From the July 2006 issue of Entrepreneur

Creature Comforts
What: Plush toy cell phone covers
Who: Julian Parry of Fun Friends
Where: Sarasota, Florida
When: Started in 1999

With cell phones becoming more ubiquitous, Julian Parry thought the market could use some dressing up.

In 1998, while on a fishing trip in Cape Town, South Africa, Parry, 36, noticed the captain had a lobster plush toy fit snugly around his cell phone. The next year, Parry started researching and working with a designer, choosing fabrics and designs that matched his vision: lovable stuffed animals that fit around cell phones.

He spent $50,000 in the first year of development, refinancing his home multiple times and taking loans from friends and family. He worked out of his garage for the first three years to try to get Fun Friends off the ground. Despite receiving positive feedback from magazines, trade show participants and kids, he initially had a hard time selling the furry phone covers. People didn't automatically understand the product, so he had to demonstrate how it worked by fitting peoples' cell phones with Fun Friends. After struggling for three years, Parry enlisted two friends from school, Tim Mihm and Charles Larson, both 37, and the three began traveling extensively to China and different trade shows.

Larson had contacts that allowed the trio to promote Fun Friends at high-profile golf tournaments, and celebrities, including pop princesses Avril Lavigne and Kelly Clarkson and supermodel Heidi Klum, started taking notice.

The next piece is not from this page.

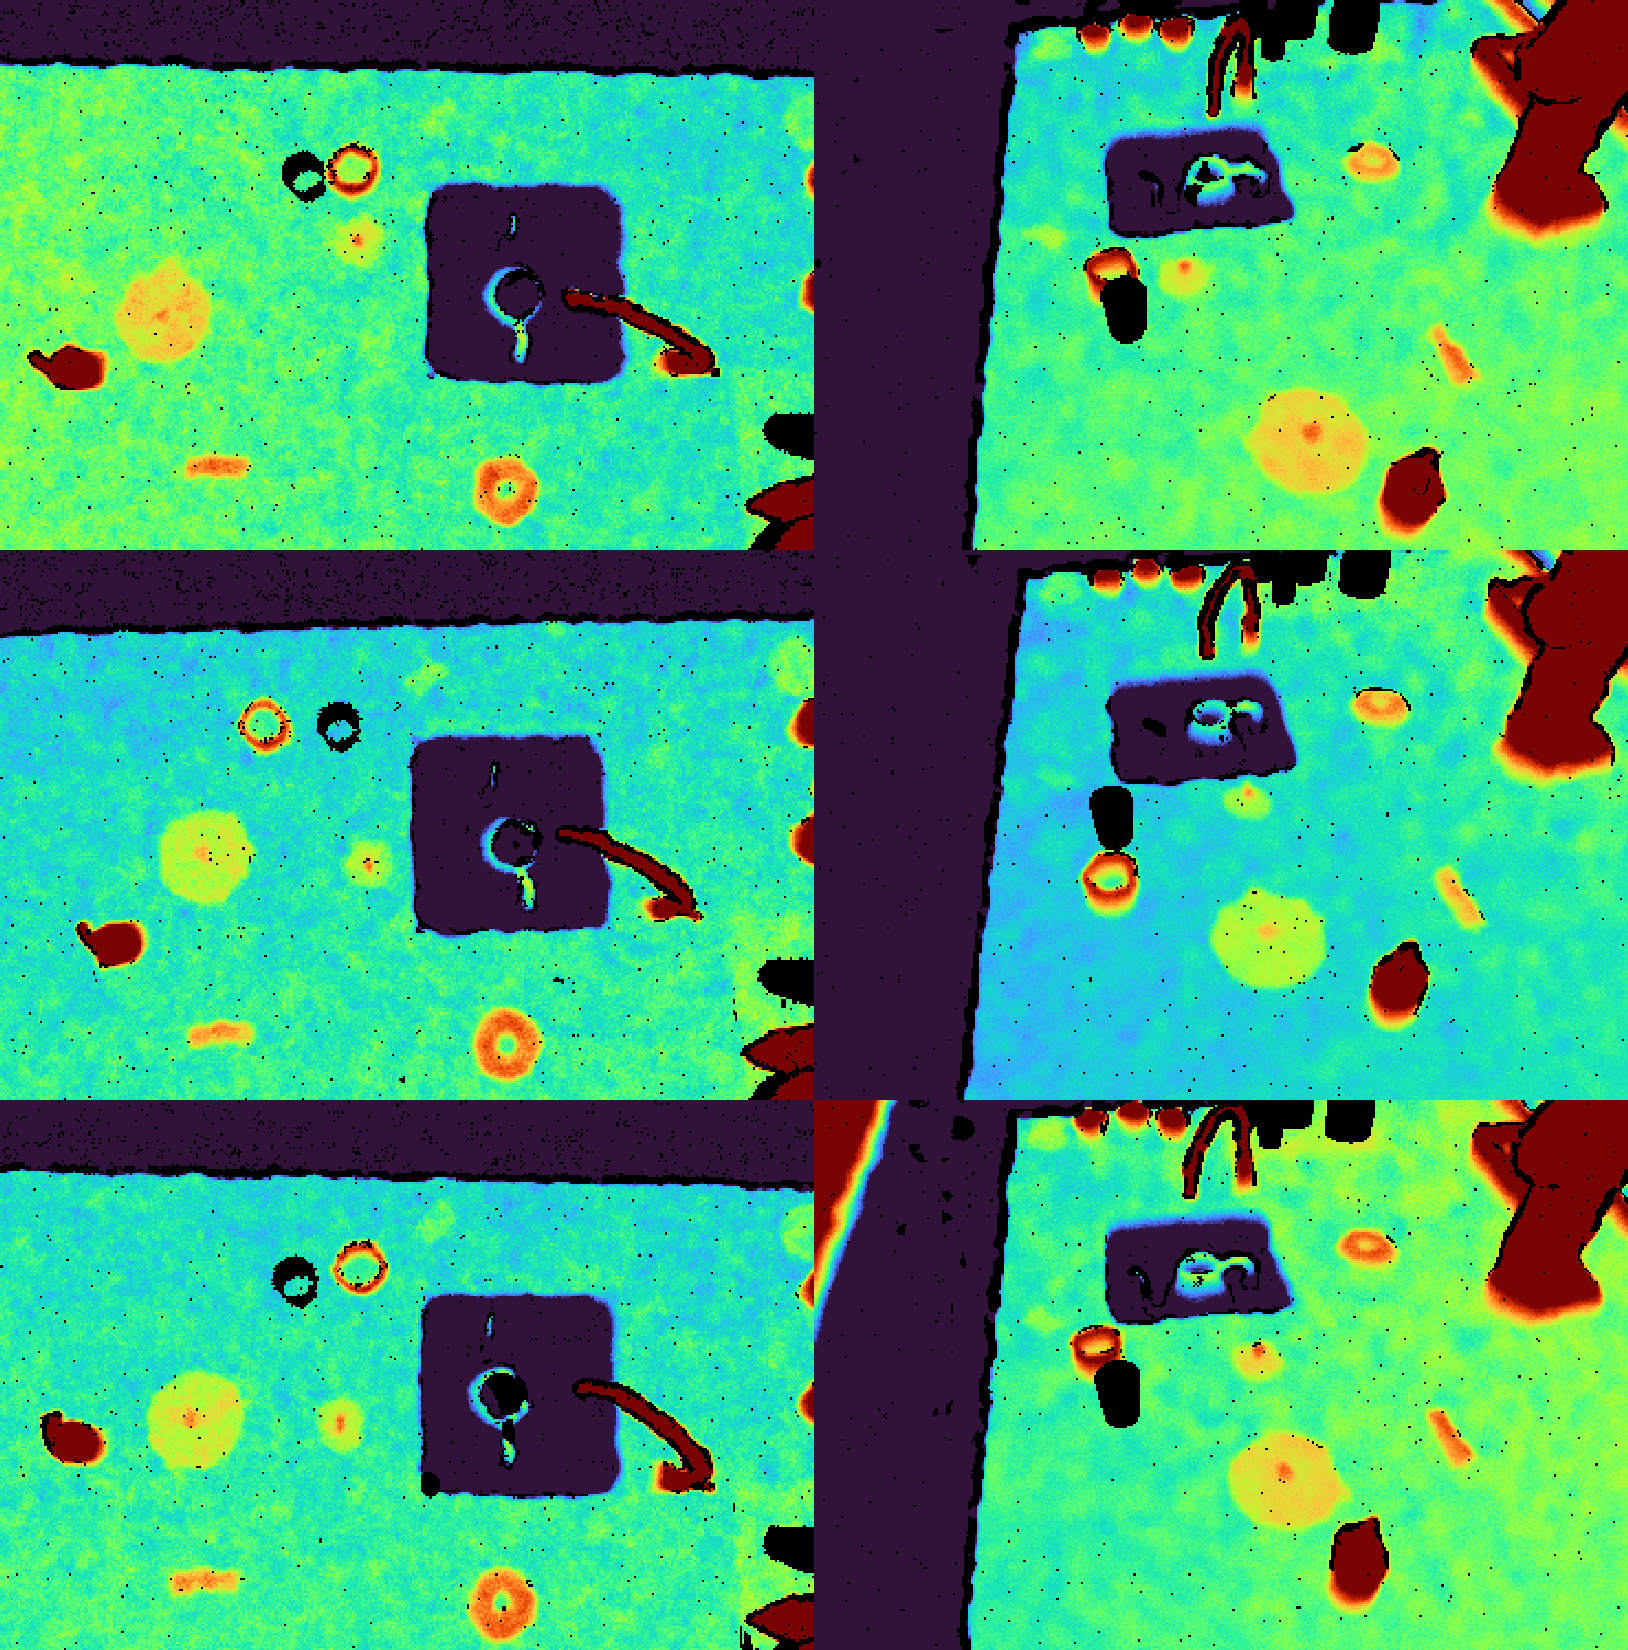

The years of struggle finally paid off, with the company experiencing growth of more than 300 percent since 2003 and expecting 2006 sales of $6 million. The covers are currently sold at Verizon Wireless stores and Claire's boutiques, and Fun Friends keeps inking deals with national and international distributors.

Fun Friends has over 100 styles and endless ideas for more, says Parry. The cute and cuddly accessories range from Punky the Monkey to Daisy the Cow and are made to fit on bar or flip phones. Parry and his partners are also venturing outside the cell phone arena and are making Fun Friends to fit over staplers, remote controls, iPods and other items. Says Parry, "We're on a nice climb."

-- Amanda Pennington

Take the Plunge
What: Bachelor party adventure trips
Who: Darren Hitz of Adventure Bachelor Party
Where: Franklin, Michigan
When: Started in 2004

Darren Hitz knew there had to be something better for bachelor parties than a weekend filled with booze and exotic dancers. Looking beyond this cliché, Hitz, 29, decided to plan a bachelor party around a weekend of adventurous white-water river rafting in West Virginia.

The trip was a blast, and Hitz knew there had to be others looking for the same kind of thrill--and their future wives' approval. After searching for companies that catered specifically to guys' pre-wedding bashes and finding nothing, he took it upon himself to fill the void.

In 2004, Hitz launched Adventure Bachelor Party with about $8,000 of his own money. Hitz's niche market is one he's intimately familiar with--because it's his own. "Guys are lazy," he says. Hitz gives guys nation-wide the chance to do something they may not think to do on their own and also gives his other client base--local adventure outfitters--a chance to be seen on a national level.

Although the cost doesn't include airfare, just about everything else is taken care of once the group lands at its destination: three- or four-star accommodations, lavish dinners, the adventure itself and transportation throughout the trip.

With over 20 adventures, including cattle herding in Texas and fishing off the San Francisco coast, Hitz is looking to expand his trips while keeping them intimate. He has also created three separate businesses under the parent company he formed, Hitz Adventures, for bachelorette parties, corporate team-building trips and weekend adventures.

Not only is Hitz's business taking off--he expects sales of over $300,000 in 2006--but he's having fun, too. Says Hitz, "I enjoy being able to provide a service where everyone has a great time and is happy."

-- Amanda Pennington

Letter of the Law
What: Online professional assistance service for lawyers
Who: Bob Unterberger of Legal Writing Success
Where: Wilmington, Delaware
When: 2000
How much: $5,000

It wasn't until a friend made a suggestion that Bob Unterberger realized he had a business on his hands. A lawyer and legal writing teacher, Unterberger, 44, had created a simple website in 1999 where his students could post their work and receive his help on assignments.

Word spread about Unterberger's site, and lawyers began contacting him to ask questions about their own work or, in some cases, offer their services. "A friend said, 'Why don't you create a business plan and see where this can go?'" Unterberger says.

In 2000, Unterberger used his own finances to cover operational expenses, such as office supplies, legal fees and a consultant, to build www.legalwritingsuccess.com. Today, he's still a one-man operation working from home, but he's no longer the one giving the advice. He describes his site as a place where "love connections" are made between lawyers looking for part-time work and lawyers who need extra help on briefs, motions and other legal processes. For every connection he makes, Unterberger keeps about 35 percent of the cost of the assignment. He expects 2006 sales of over $100,000.